Serial Killer Charles Cullen Speaks With 60 Minutes, Says If He Wasn’t Caught He’d Kill More

Charles Cullen, a serial killer who went undetected for 16-years, spoke with 60 Minutes about his crimes. The former nurse-turned-serial killer is accused of giving patients overdoses of medication, killing them in the process. It is believed the serial killer murdered at least 40 people in New Jersey and Pennsylvania.

Charles Cullen was caught in 2003 and sentenced to 6 life sentances in 2006. In his interview Cullen said he probably would have kept killing were he not caught.

60 Minutes aired a show last night in which correspondent Steve Kroft and producer Graham Messick interviewed the serial killer accused of murdering patients under his care as a nurse.

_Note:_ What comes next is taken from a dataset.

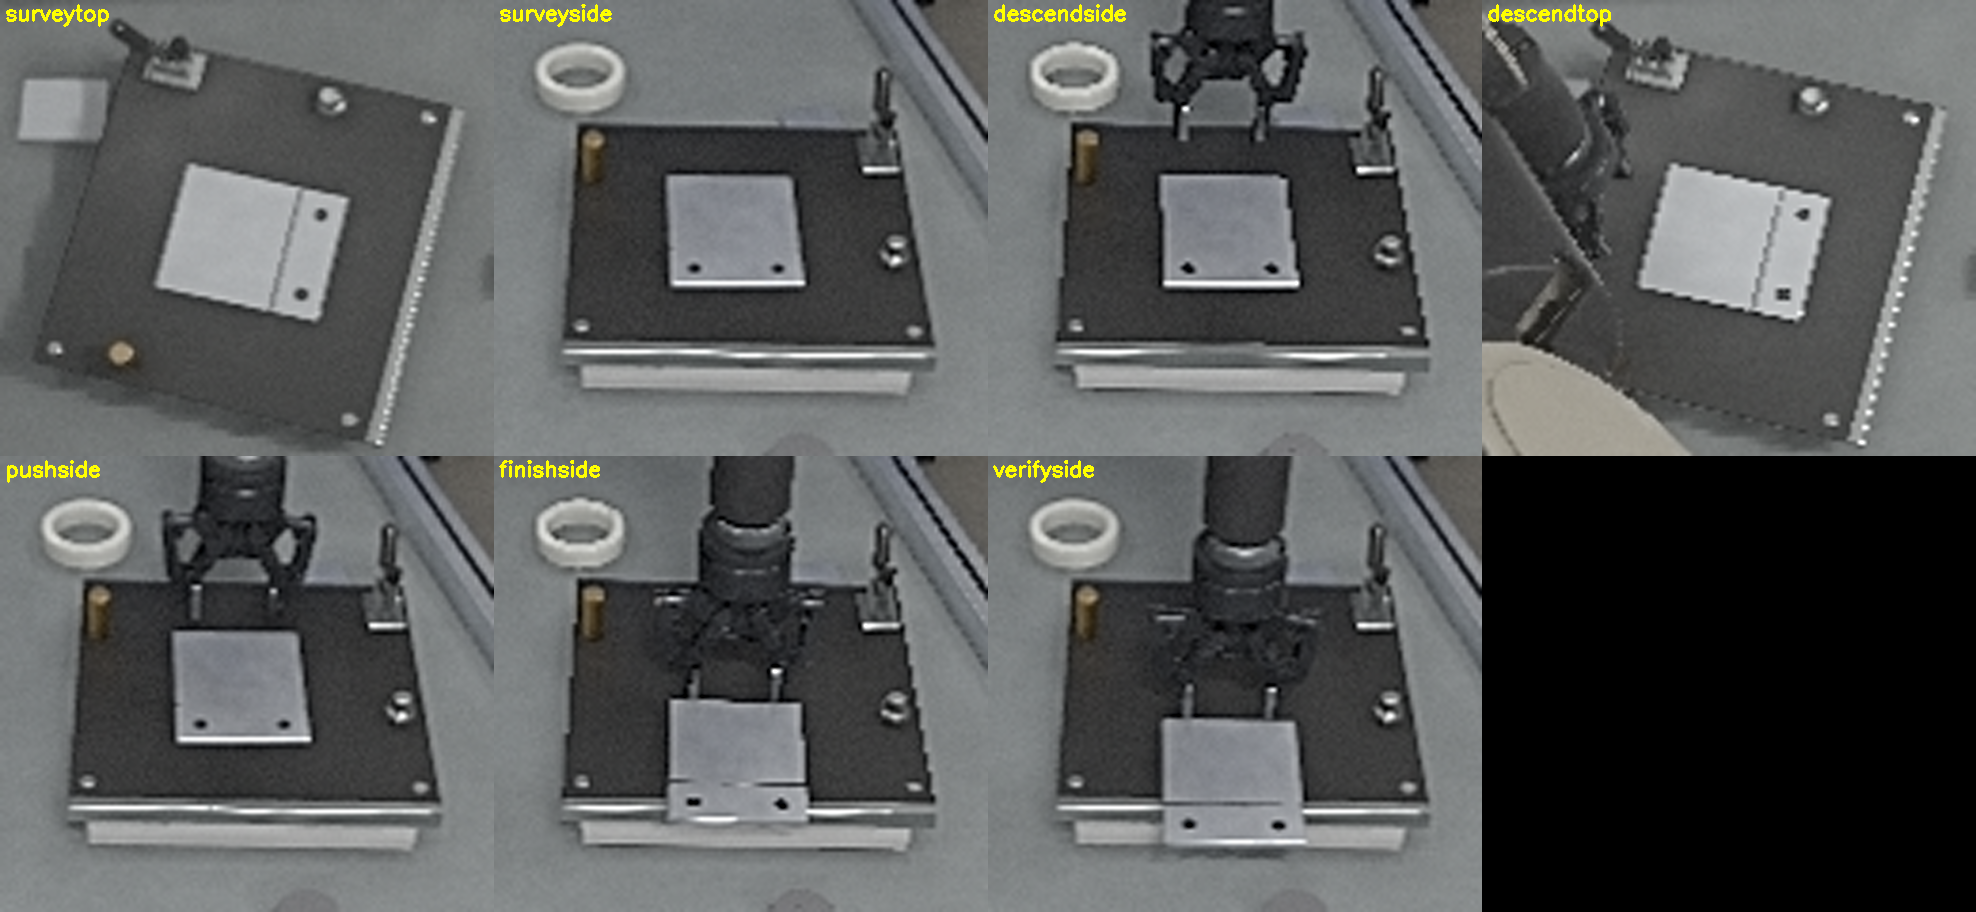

"It takes a really subversive, devious mind to break all the rules, and actually use that to commit the worst crime of all," Messick said in a 60 Minutes Overtime video.

"When we interviewed him -- and he's been in this particular prison for nine years -- I thought we were gonna see somebody who has really come to grips with what they'd done. He hasn't," Messick added.

Journalist Steve Kroft spoke with Charles Cullen, unsure if the serial killer would sit there and answer all of his questions.

"He ended up talking for 80-minutes," Kroft said.

Kroft asked Cullen, "Did you consider yourself to be a good nurse?"

"For the most part yeah," a sullen and worn out looking Cullen responded. During his 60 Minutes interview Cullen displayed very little emotion. The only facial expression he made was one of annoyance.

On CBS.com, 60 Minutes posted a behind the story video in which the producers spoke about putting the story together. One of the associate producers said that their goal was to make sure the families of the victims were represented properly.

"We tried really hard in a number of ways to give the families something about why he did it," said Kroft. "

Kroft asked Cullen why he did what he did but did not get a clear answer. Kroft did his best to try and "engage Cullen in conversation" in an attempt to find out why he killed 40 people.

In the 60 Minutes interview, Cullen said the first time he killed a patient was when he was a nurse in the burn unit. Cullen said he killed the person to keep them from suffering.

"The patient was John Yengo, a judge from New Jersey, who was suffering from a severe case of sunburn, until Cullen injected him with a fatal overdose of lidocaine," says CBS News.

CBSnews.com has transcripts of the interview between Kroft and Cullen:

Steve Kroft: Was it personal?

Charles Cullen: No, no.

Steve Kroft: Did you get pleasure out of it? Satisfaction? Relief?

Charles Cullen: No, I thought that people weren't suffering anymore. So, in a sense, I thought I was helping.